Un’infiltrazione complessa e ramificata all’interno del carcere La Dogaia di Prato è stata svelata da un’operazione congiunta che ha portato all’arresto di tre detenuti originari della Campania, rispettivamente di 26, 29 e 36 anni.
La scoperta, maturata a seguito di un’attenta attività di osservazione e indagine, ha rivelato un sistema di comunicazione clandestina, supportato da un’infrastruttura tecnologica sofisticata e da una rete di relazioni interne ed esterne al penitenziario.
L’episodio scatenante è stato l’individuazione dei tre detenuti impegnati in chiamate telefoniche illegali all’interno della loro cella, situata nella sesta sezione del carcere.
La loro attività comunicativa non era passata inosservata, soprattutto in considerazione della contemporanea presenza di droni che sorvolavano la struttura, suggerendo un collegamento diretto tra le comunicazioni clandestine e un’organizzazione esterna.
La successiva perquisizione della cella ha permesso di rinvenire un arsenale di oggetti proibiti, che testimonia la volontà dei detenuti di mantenere un controllo capillare all’interno del carcere.
Oltre a numerosi caricabatterie per cellulari, sono stati recuperati oggetti contundenti come un tirapugni e una lama rudimentale, insieme a punteruoli e forbici, strumenti potenzialmente utilizzabili per aggressioni o tentativi di fuga.
Particolare attenzione è stata riservata alla scoperta di farmaci detenuti in violazione delle prescrizioni penitenziarie, elementi che potrebbero aver alimentato dinamiche di dipendenza e di controllo.
Il quadro si è ulteriormente delineato grazie alla collaborazione di un detenuto, sottoposto a misure di protezione all’interno del carcere e che ha fornito informazioni cruciali agli inquirenti.
Secondo la sua testimonianza, i tre arrestati utilizzavano i telefoni cellulari per gestire un’attività illecita che si estendeva ben oltre i confini del carcere La Dogaia.
L’organizzazione, apparentemente radicata in ambito penitenziario, si occupava dell’approvvigionamento di sostanze stupefacenti, distribuite all’interno del carcere e in altre strutture detentive, nonché della fornitura di armi e, ironicamente, di ulteriori telefoni cellulari, perpetuando il ciclo di illegalità.

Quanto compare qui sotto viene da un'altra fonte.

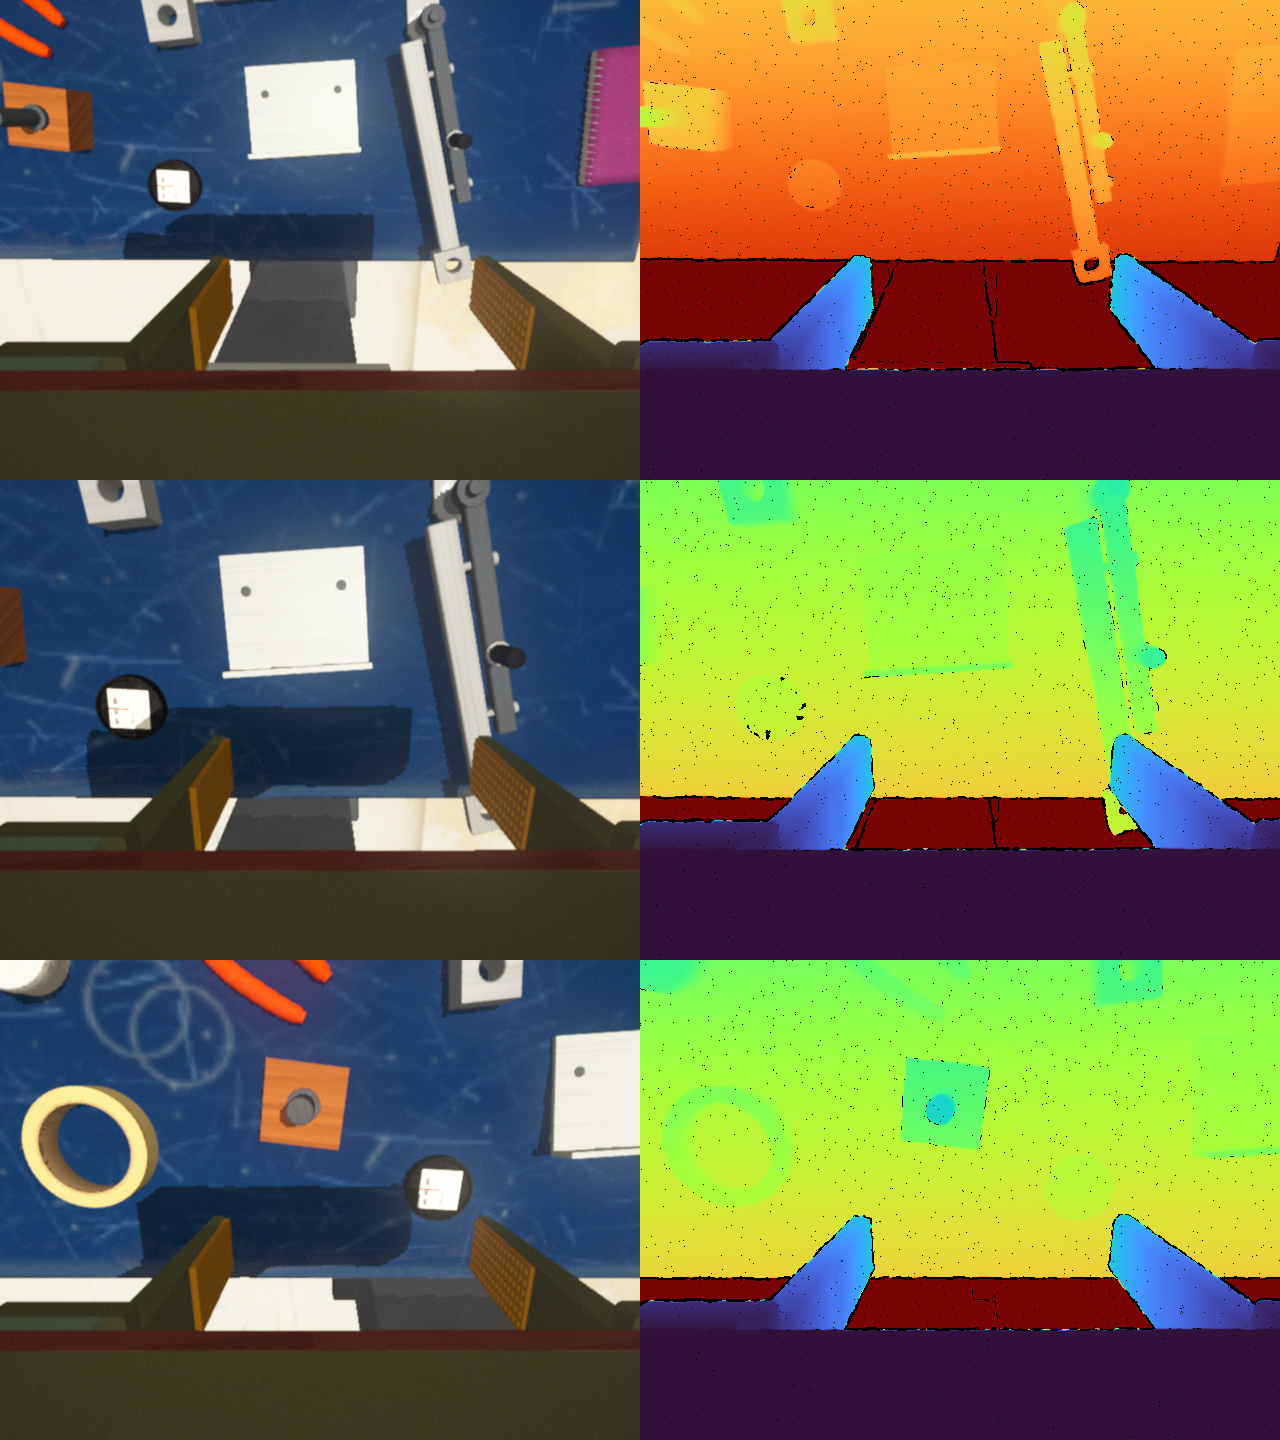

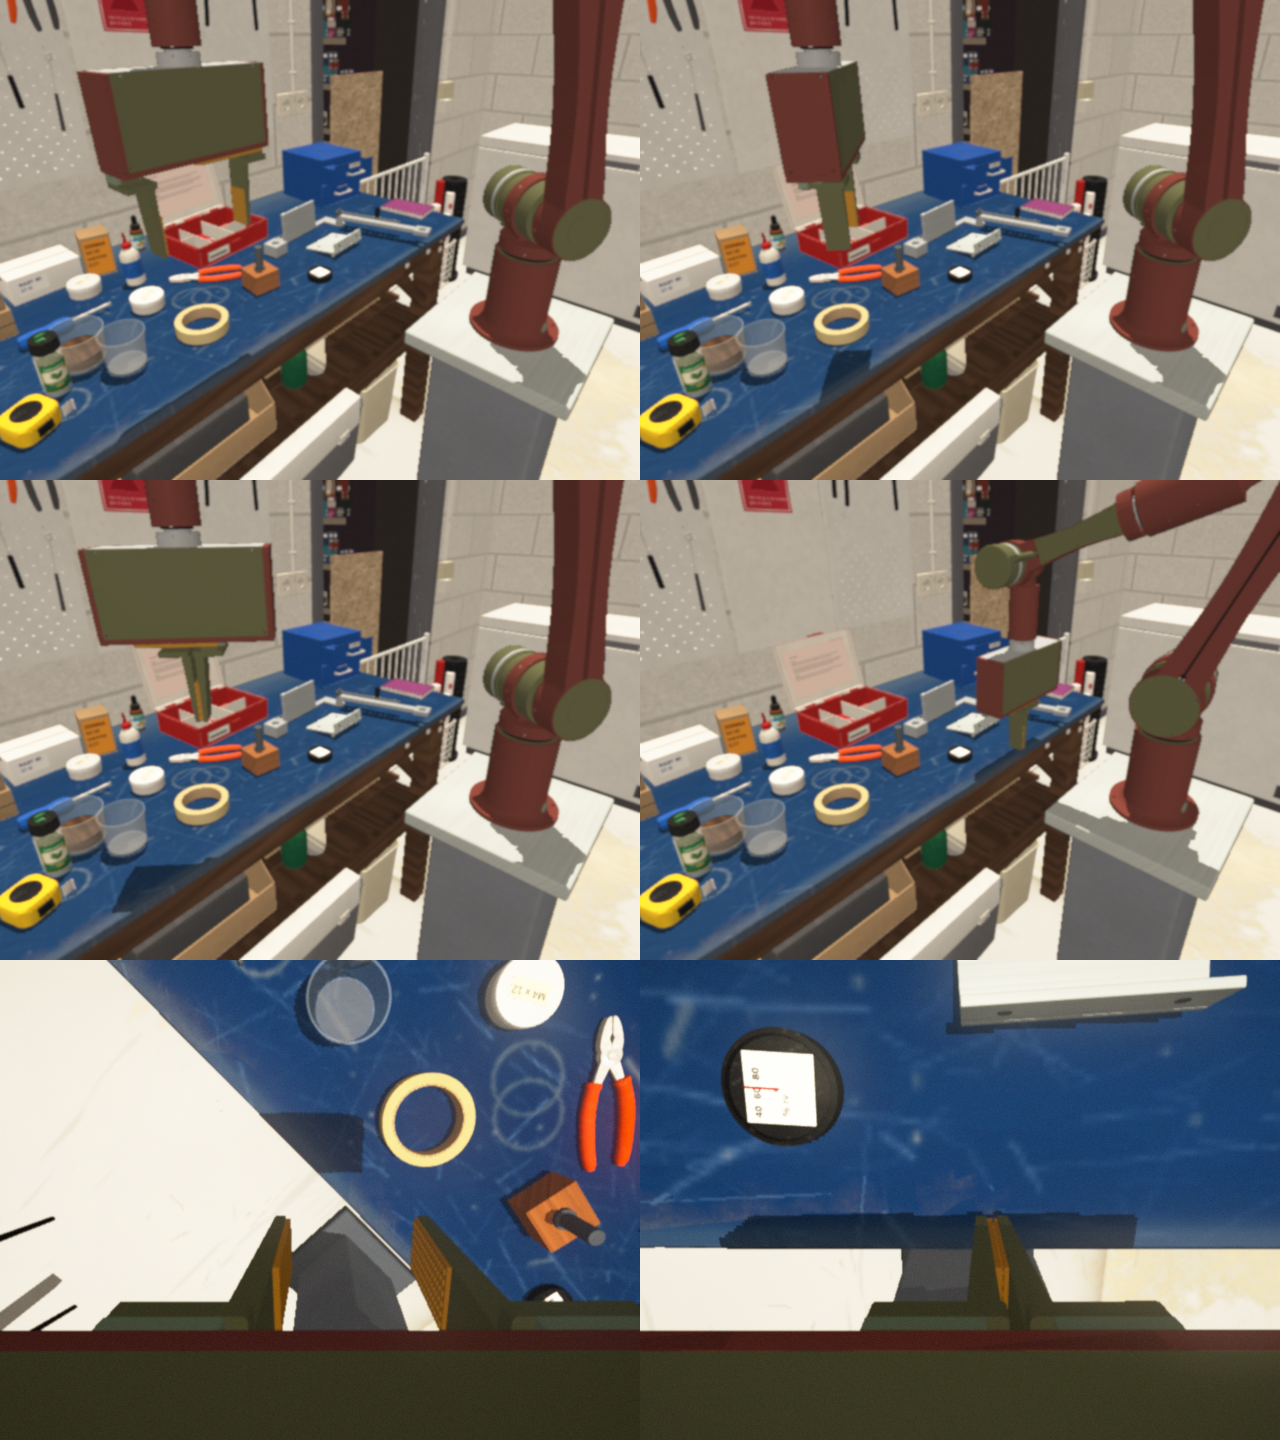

L’utilizzo di droni per il trasporto di questi beni rappresenta un elemento di estrema gravità e sofisticazione, capace di eludere i tradizionali sistemi di controllo.
Il procuratore Luca Tescaroli ha sottolineato come le informazioni fornite dal collaboratore siano state ampiamente confermate dai successivi accertamenti, frutto di un’indagine condotta con il contributo fondamentale di alcuni agenti della polizia penitenziaria di Prato.
L’operazione solleva interrogativi profondi sulla sicurezza delle strutture carcerarie e sulla necessità di implementare misure di controllo sempre più rigorose e tecnologicamente avanzate, al fine di contrastare efficacemente l’attività criminale all’interno dei penitenziari e di garantire la sicurezza degli agenti di custodia e dei detenuti stessi.
L’indagine è in corso e mira a fare luce sull’intera rete di relazioni interne ed esterne al carcere, identificando i responsabili dell’organizzazione che ha permesso l’infiltrazione di droga, armi e tecnologia all’interno della struttura.